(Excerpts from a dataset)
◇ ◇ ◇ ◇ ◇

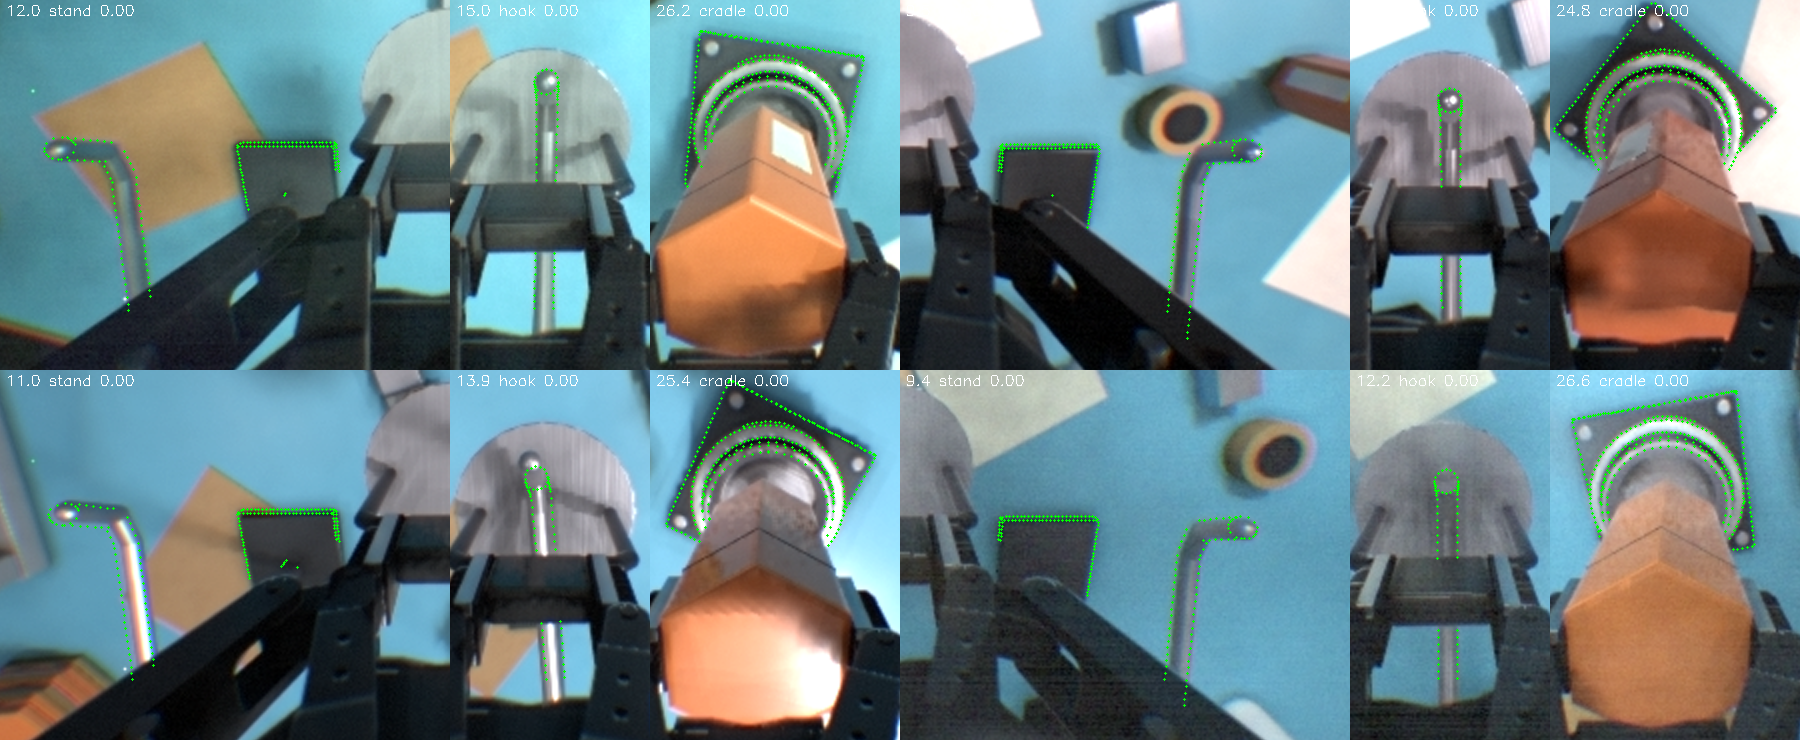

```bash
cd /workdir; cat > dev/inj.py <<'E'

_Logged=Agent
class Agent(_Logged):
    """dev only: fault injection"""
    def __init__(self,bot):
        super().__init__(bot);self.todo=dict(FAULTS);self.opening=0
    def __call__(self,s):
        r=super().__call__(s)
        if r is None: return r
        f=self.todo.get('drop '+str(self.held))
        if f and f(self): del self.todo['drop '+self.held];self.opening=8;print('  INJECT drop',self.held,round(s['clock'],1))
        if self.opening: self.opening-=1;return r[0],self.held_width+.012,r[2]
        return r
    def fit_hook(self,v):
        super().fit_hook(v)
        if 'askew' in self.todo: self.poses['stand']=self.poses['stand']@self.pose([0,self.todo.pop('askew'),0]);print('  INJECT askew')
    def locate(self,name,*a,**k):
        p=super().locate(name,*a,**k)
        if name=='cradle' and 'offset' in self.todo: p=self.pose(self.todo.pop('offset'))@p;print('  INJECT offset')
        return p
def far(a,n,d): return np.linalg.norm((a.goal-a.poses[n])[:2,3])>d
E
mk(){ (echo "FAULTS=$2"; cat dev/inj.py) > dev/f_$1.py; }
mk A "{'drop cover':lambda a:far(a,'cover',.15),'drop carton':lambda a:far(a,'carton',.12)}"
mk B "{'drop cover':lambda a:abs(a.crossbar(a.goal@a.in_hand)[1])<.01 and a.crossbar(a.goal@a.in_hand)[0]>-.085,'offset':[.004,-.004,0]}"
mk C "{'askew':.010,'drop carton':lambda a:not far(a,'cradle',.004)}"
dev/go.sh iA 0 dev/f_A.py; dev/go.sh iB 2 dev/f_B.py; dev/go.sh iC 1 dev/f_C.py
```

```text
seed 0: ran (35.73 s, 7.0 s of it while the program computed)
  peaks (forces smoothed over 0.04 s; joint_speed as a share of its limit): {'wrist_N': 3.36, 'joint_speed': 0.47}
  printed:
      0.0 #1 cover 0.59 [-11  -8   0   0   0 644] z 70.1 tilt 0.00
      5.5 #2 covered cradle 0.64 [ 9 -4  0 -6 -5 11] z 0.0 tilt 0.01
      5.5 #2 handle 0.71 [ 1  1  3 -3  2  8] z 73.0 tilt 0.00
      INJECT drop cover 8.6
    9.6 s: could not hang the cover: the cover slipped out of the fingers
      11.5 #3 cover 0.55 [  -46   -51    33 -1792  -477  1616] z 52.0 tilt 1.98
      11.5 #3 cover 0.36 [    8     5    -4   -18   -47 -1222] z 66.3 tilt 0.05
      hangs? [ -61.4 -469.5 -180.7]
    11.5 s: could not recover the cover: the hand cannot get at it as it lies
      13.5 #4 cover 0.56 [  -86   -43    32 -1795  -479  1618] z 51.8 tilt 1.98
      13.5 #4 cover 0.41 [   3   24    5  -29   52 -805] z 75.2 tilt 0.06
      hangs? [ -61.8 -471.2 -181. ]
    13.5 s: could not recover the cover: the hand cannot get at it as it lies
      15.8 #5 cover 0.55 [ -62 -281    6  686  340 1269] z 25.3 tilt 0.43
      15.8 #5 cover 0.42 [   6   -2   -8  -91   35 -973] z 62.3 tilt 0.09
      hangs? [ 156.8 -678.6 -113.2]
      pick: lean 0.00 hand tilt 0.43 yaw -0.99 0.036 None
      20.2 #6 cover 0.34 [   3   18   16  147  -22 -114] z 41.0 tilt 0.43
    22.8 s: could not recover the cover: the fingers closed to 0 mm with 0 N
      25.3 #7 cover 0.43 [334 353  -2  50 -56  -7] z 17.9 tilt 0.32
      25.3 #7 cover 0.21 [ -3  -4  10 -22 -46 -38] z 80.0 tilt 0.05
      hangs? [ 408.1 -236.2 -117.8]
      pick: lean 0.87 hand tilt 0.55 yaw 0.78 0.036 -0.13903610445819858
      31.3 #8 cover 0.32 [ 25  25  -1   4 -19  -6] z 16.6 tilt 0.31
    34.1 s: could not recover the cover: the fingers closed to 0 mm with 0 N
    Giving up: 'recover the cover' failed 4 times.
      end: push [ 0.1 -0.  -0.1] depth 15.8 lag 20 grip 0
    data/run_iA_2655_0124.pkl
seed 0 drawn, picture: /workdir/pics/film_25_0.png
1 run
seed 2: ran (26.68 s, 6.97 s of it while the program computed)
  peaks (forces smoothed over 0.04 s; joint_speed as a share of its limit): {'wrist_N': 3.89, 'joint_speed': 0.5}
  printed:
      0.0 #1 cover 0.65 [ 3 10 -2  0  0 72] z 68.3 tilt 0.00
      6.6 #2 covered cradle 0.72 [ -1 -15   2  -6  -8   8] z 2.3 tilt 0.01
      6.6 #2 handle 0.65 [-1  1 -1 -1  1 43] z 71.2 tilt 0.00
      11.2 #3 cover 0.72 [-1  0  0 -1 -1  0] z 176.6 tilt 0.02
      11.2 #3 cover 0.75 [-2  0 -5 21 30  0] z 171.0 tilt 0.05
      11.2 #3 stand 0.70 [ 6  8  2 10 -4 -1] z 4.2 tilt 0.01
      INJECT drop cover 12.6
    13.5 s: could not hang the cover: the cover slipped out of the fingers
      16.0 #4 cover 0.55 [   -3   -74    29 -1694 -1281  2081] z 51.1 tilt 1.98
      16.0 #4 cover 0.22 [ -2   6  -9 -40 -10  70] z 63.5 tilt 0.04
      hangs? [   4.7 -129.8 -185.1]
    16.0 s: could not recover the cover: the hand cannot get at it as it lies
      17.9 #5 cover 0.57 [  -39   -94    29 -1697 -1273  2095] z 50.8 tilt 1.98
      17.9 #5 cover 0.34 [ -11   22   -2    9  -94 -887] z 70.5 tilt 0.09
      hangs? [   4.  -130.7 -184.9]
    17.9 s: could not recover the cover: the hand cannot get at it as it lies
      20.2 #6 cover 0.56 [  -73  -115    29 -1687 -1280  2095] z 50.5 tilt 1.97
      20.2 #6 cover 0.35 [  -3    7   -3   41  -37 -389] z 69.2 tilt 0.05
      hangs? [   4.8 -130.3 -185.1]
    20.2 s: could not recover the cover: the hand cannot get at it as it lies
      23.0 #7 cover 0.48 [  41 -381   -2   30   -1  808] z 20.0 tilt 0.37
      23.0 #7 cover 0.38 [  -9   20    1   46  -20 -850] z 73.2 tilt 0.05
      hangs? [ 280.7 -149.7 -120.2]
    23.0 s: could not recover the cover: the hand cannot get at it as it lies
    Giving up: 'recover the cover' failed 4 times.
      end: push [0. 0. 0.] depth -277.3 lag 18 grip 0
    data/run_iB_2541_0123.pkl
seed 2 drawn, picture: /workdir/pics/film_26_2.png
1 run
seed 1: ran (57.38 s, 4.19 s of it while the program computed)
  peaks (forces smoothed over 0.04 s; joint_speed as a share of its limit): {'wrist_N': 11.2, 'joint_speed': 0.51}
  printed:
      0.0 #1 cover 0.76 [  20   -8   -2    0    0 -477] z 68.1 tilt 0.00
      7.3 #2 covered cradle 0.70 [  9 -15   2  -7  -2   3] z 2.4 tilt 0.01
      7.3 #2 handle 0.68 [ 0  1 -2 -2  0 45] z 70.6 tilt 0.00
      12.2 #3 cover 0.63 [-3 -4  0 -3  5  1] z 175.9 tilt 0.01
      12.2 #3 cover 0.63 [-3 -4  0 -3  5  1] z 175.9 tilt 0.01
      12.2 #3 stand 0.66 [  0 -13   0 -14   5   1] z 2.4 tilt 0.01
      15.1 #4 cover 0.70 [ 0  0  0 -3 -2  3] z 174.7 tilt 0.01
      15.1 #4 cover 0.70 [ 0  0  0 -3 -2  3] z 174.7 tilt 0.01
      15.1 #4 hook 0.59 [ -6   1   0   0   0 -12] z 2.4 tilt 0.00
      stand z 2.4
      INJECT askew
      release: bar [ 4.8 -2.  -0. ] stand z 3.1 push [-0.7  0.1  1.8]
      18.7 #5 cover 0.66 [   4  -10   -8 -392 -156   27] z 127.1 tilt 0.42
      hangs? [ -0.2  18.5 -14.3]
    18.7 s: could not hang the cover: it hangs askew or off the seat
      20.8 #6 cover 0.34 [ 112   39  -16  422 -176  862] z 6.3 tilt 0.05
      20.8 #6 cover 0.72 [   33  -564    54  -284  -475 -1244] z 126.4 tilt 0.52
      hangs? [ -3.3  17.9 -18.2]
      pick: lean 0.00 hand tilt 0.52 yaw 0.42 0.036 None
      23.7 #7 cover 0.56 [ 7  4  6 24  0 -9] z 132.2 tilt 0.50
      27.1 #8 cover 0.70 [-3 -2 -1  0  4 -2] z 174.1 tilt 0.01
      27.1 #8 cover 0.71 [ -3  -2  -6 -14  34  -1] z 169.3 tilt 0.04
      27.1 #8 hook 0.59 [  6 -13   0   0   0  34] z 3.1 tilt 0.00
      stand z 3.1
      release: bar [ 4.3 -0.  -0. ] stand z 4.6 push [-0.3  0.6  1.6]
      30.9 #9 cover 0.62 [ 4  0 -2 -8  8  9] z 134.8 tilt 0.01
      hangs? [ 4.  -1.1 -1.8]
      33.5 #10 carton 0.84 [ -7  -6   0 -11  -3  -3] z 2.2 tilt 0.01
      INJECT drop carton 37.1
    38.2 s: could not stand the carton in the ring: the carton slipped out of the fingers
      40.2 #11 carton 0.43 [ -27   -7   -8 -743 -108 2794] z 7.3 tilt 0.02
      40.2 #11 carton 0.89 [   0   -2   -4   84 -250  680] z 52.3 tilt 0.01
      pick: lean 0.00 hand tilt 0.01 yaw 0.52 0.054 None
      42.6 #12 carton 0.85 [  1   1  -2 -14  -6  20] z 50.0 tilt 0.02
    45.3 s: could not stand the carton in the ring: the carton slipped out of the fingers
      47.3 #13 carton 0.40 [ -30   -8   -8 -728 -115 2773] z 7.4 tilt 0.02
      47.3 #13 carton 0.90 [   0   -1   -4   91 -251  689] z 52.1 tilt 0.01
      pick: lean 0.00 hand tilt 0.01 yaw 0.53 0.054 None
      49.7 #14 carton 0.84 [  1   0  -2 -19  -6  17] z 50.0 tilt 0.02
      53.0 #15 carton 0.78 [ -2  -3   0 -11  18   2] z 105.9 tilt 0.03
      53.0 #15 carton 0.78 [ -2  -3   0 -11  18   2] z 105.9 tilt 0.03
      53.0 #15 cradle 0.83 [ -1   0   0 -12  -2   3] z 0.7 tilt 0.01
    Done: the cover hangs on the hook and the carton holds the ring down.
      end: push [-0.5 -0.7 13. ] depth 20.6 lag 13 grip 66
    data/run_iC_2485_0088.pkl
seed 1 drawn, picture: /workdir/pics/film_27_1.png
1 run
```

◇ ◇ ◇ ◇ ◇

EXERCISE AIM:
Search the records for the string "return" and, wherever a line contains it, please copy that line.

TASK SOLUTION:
        if r is None: return r
        if self.opening: self.opening-=1;return r[0],self.held_width+.012,r[2]
        return r
        return p
def far(a,n,d): return np.linalg.norm((a.goal-a.poses[n])[:2,3])>d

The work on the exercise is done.